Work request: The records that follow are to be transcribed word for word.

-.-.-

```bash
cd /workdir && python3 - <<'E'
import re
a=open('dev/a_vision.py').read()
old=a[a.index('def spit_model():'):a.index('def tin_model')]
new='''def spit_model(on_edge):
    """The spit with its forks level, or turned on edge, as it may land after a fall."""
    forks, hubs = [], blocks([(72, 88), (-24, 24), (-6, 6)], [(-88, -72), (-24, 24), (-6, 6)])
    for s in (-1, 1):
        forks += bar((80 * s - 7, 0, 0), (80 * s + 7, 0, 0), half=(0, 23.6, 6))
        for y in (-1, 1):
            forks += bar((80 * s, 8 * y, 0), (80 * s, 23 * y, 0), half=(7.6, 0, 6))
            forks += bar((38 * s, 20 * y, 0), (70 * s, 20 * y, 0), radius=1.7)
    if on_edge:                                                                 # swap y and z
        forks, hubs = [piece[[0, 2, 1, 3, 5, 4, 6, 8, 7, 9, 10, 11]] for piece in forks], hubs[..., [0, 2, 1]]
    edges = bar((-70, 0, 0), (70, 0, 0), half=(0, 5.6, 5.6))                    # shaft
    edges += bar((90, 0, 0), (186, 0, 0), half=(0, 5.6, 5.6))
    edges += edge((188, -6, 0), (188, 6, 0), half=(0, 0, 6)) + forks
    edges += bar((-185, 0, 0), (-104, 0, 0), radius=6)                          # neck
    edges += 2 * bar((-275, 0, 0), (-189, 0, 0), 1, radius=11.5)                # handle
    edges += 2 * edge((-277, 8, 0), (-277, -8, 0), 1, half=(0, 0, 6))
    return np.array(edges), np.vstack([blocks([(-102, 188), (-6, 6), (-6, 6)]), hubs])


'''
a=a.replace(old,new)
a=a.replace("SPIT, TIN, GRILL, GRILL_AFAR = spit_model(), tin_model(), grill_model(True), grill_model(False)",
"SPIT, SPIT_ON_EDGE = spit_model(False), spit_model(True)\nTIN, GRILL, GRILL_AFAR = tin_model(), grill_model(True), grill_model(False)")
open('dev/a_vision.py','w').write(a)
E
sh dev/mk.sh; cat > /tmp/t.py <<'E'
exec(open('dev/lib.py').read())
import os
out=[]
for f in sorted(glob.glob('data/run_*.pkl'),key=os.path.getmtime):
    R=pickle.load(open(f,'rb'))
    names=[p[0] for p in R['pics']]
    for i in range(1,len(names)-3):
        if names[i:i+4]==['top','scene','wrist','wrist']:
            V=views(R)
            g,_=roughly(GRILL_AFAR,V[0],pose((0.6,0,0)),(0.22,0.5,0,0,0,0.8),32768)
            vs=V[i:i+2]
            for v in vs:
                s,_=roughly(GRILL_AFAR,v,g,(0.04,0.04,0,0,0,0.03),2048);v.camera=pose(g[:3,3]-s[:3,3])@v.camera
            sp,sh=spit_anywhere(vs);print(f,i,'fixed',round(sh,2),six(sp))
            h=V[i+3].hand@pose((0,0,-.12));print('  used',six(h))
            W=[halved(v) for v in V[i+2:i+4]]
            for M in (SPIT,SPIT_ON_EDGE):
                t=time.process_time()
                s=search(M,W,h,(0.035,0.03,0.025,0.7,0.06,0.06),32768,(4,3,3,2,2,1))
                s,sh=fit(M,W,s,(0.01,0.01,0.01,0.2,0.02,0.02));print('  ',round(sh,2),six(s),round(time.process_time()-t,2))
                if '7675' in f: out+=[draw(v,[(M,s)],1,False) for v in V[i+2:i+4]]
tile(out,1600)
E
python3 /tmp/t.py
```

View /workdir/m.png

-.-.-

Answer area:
```bash
cd /workdir && python3 - <<'E'
import re
a=open('dev/a_vision.py').read()
old=a[a.index('def spit_model():'):a.index('def tin_model')]
new='''def spit_model(on_edge):
    """The spit with its forks level, or turned on edge, as it may land after a fall."""
    forks, hubs = [], blocks([(72, 88), (-24, 24), (-6, 6)], [(-88, -72), (-24, 24), (-6, 6)])
    for s in (-1, 1):
        forks += bar((80 * s - 7, 0, 0), (80 * s + 7, 0, 0), half=(0, 23.6, 6))
        for y in (-1, 1):
            forks += bar((80 * s, 8 * y, 0), (80 * s, 23 * y, 0), half=(7.6, 0, 6))
            forks += bar((38 * s, 20 * y, 0), (70 * s, 20 * y, 0), radius=1.7)
    if on_edge:                                                                 # swap y and z
        forks, hubs = [piece[[0, 2, 1, 3, 5, 4, 6, 8, 7, 9, 10, 11]] for piece in forks], hubs[..., [0, 2, 1]]
    edges = bar((-70, 0, 0), (70, 0, 0), half=(0, 5.6, 5.6))                    # shaft
    edges += bar((90, 0, 0), (186, 0, 0), half=(0, 5.6, 5.6))
    edges += edge((188, -6, 0), (188, 6, 0), half=(0, 0, 6)) + forks
    edges += bar((-185, 0, 0), (-104, 0, 0), radius=6)                          # neck
    edges += 2 * bar((-275, 0, 0), (-189, 0, 0), 1, radius=11.5)                # handle
    edges += 2 * edge((-277, 8, 0), (-277, -8, 0), 1, half=(0, 0, 6))
    return np.array(edges), np.vstack([blocks([(-102, 188), (-6, 6), (-6, 6)]), hubs])


'''
a=a.replace(old,new)
a=a.replace("SPIT, TIN, GRILL, GRILL_AFAR = spit_model(), tin_model(), grill_model(True), grill_model(False)",
"SPIT, SPIT_ON_EDGE = spit_model(False), spit_model(True)\nTIN, GRILL, GRILL_AFAR = tin_model(), grill_model(True), grill_model(False)")
open('dev/a_vision.py','w').write(a)
E
sh dev/mk.sh; cat > /tmp/t.py <<'E'
exec(open('dev/lib.py').read())
import os
out=[]
for f in sorted(glob.glob('data/run_*.pkl'),key=os.path.getmtime):
    R=pickle.load(open(f,'rb'))
    names=[p[0] for p in R['pics']]
    for i in range(1,len(names)-3):
        if names[i:i+4]==['top','scene','wrist','wrist']:
            V=views(R)
            g,_=roughly(GRILL_AFAR,V[0],pose((0.6,0,0)),(0.22,0.5,0,0,0,0.8),32768)
            vs=V[i:i+2]
            for v in vs:
                s,_=roughly(GRILL_AFAR,v,g,(0.04,0.04,0,0,0,0.03),2048);v.camera=pose(g[:3,3]-s[:3,3])@v.camera
            sp,sh=spit_anywhere(vs);print(f,i,'fixed',round(sh,2),six(sp))
            h=V[i+3].hand@pose((0,0,-.12));print('  used',six(h))
            W=[halved(v) for v in V[i+2:i+4]]
            for M in (SPIT,SPIT_ON_EDGE):
                t=time.process_time()
                s=search(M,W,h,(0.035,0.03,0.025,0.7,0.06,0.06),32768,(4,3,3,2,2,1))
                s,sh=fit(M,W,s,(0.01,0.01,0.01,0.2,0.02,0.02));print('  ',round(sh,2),six(s),round(time.process_time()-t,2))
                if '7675' in f: out+=[draw(v,[(M,s)],1,False) for v in V[i+2:i+4]]
tile(out,1600)
E
python3 /tmp/t.py
```

View /workdir/m.png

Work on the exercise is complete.